Judgment accordingly.

This cause is reversed and remanded.

It is, therefore, ordered that appellant recover of appellee his costs herein taxed.

It is ordered that a special mandate be sent to said court to carry this judgment into execution.

A certified copy of this entry shall constitute the mandate pursuant to Rule 27 of the Rules of Appellate Procedure.

Blackmon, A.J., and Calabrese, Jr., J., Concur.

1 This appeal is a consolidation of Cuyahoga County Court of Appeals Case Nos. 84248 and 84398.

2 We also reject the state's characterization of an appeal for DNA testing as a post-conviction petition. A DNA application is too specific a statutory creation and too unique to be pushed into such a tight box.

3 The state discounts this explanation because the son gave it to his mother after his arrest. There is no evidence, however, that anyone asked the origin of the clothes any earlier.

4 In his application for DNA testing, defendant had also requested that the blanket be tested. The Court Reporter, however, has been unable to find this exhibit (Exhibit 3).

5 Wilson has since recanted his testimony. Moreover, he is on death row in the State of Kentucky for rape/robbery/murder of a woman he abducted at gunpoint and forced back into her car, where he raped and strangled her. As in the case at bar, Wilson accused someone else of the crime. Wilson v. Commonwealth, Ky. (1992), 836 S.W.3d 872, cert. denied, (1993), 507 U.S. 1034, overruled in part on other grounds by St. Clair v. Roark (Ky, 1999),10 S.W.3d 482.

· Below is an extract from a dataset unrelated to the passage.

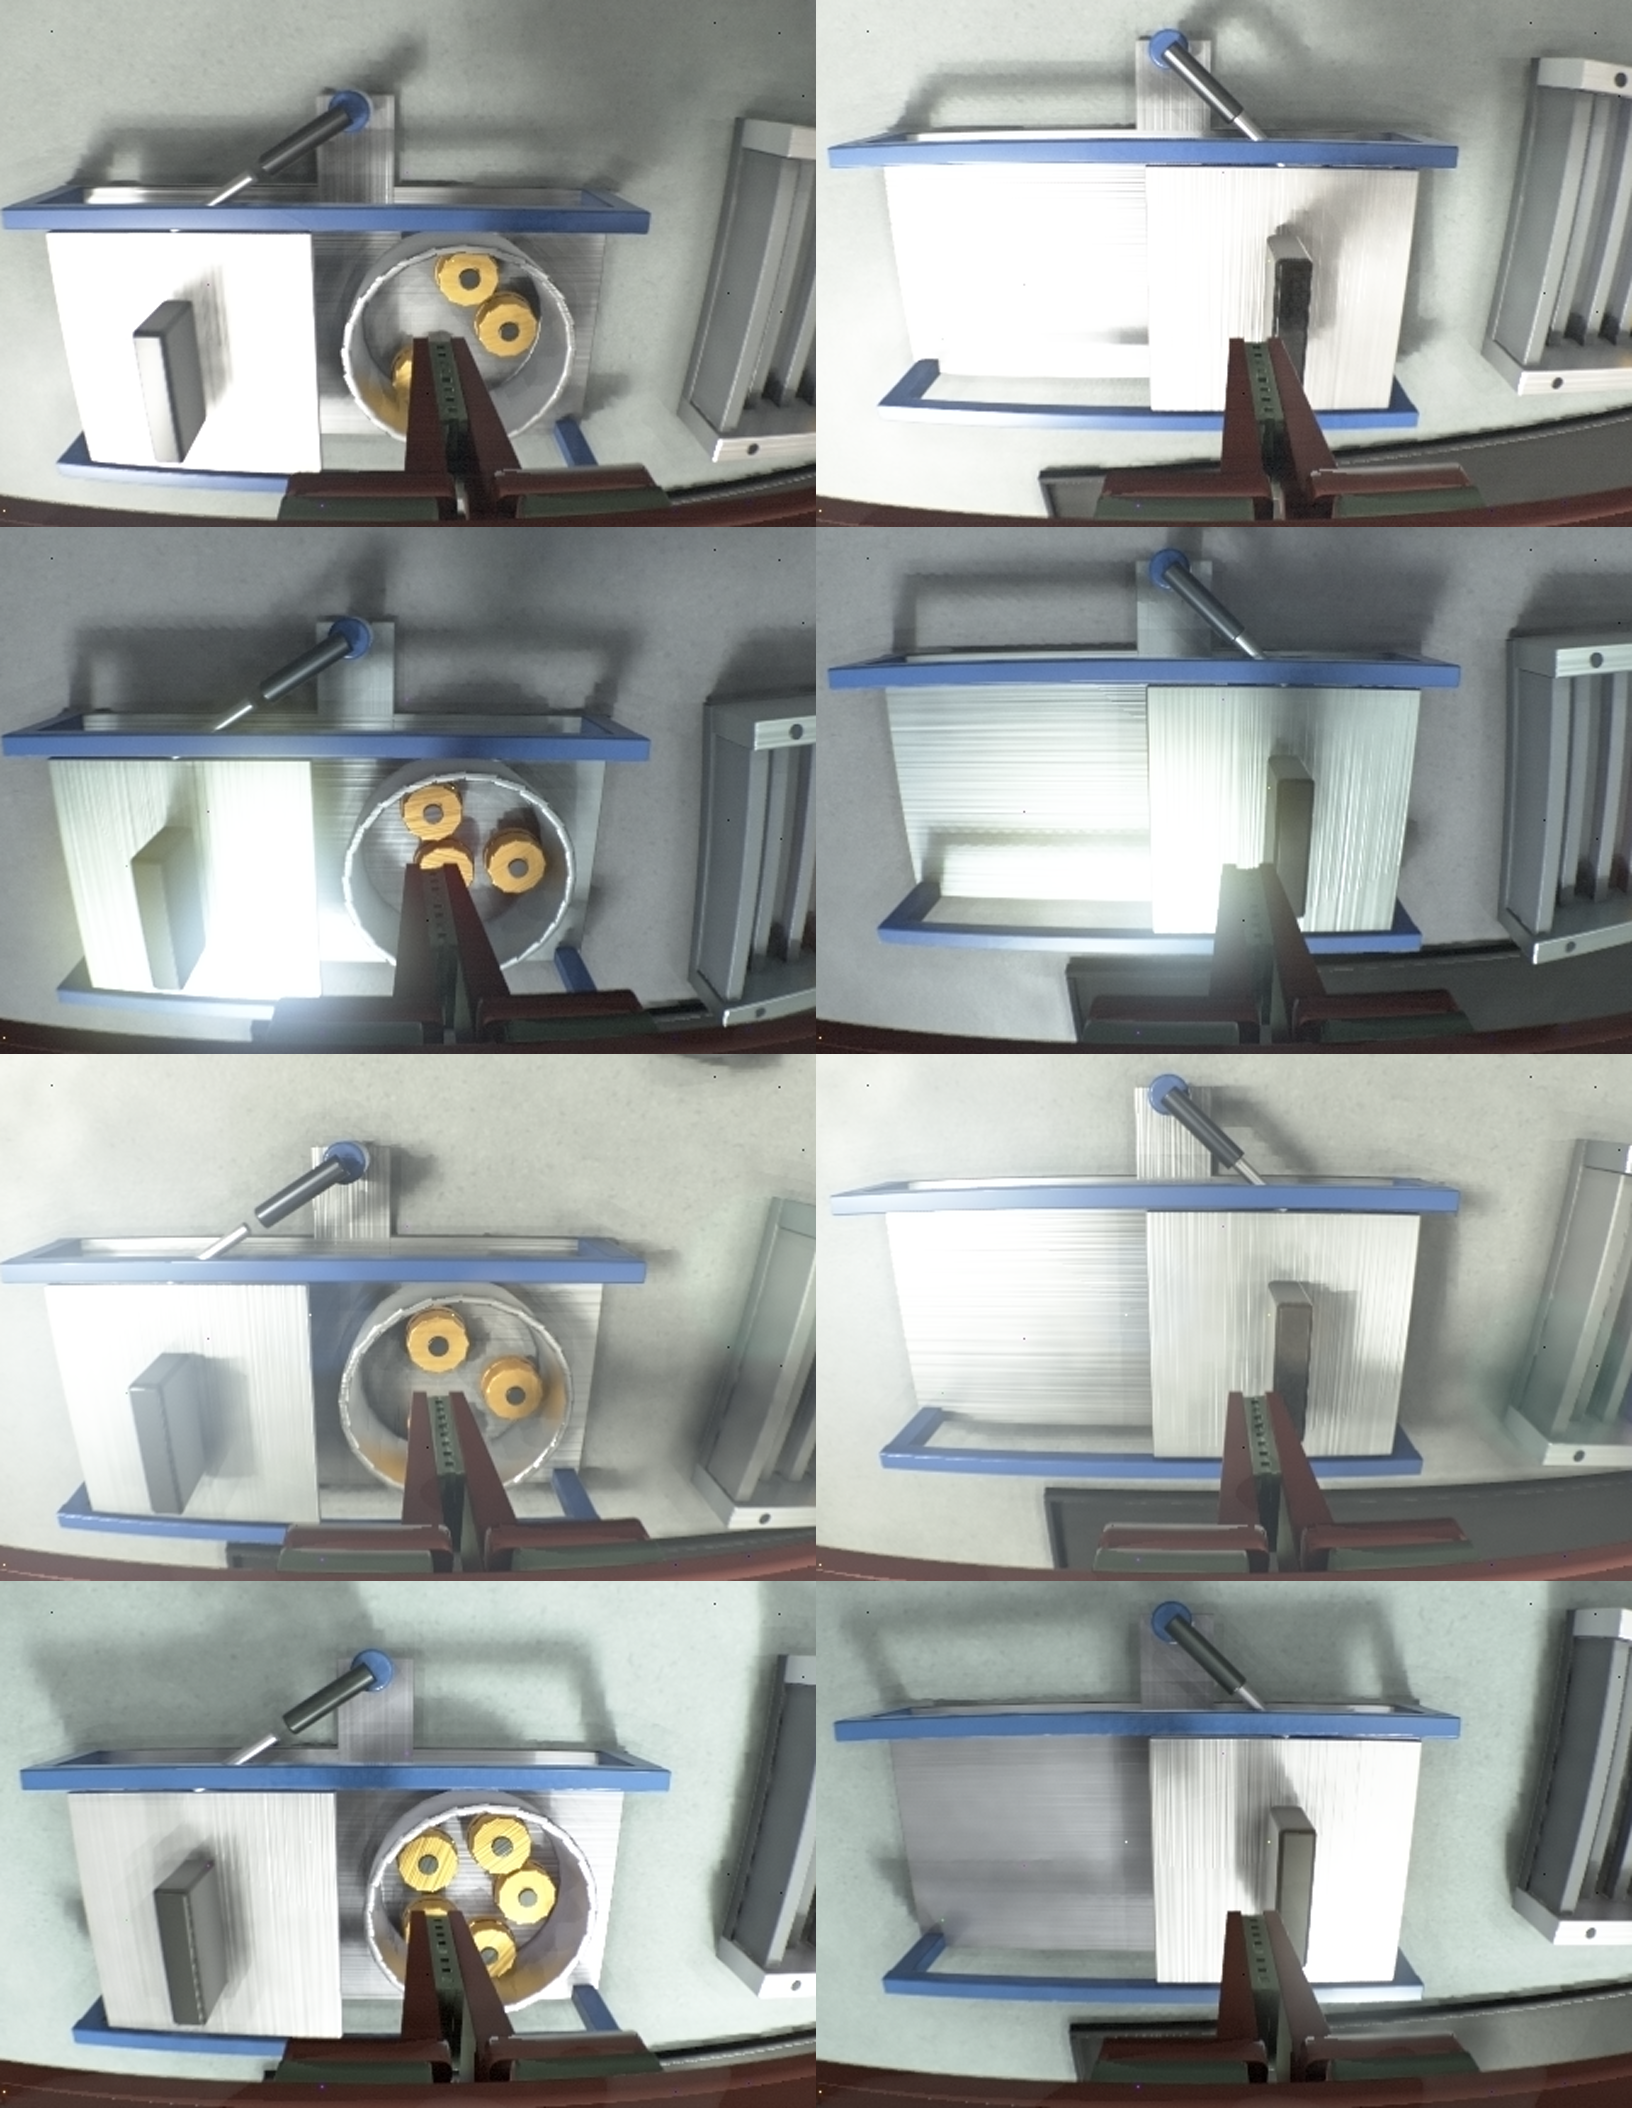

6 The coroner also testified that the victim died by strangulation — a fact not in dispute.

7 Wilson lived with his mother at 7727 Garden Valley. The victim's father stated the car was found in a parking lot at the Garden Valley Estates.

8 Receipts were entered into evidence to support father's assertion that he and his son went out to purchase a car part. The Court Reporter, however, was not able to produce these exhibits (Exhibits C and D). Tr. 340.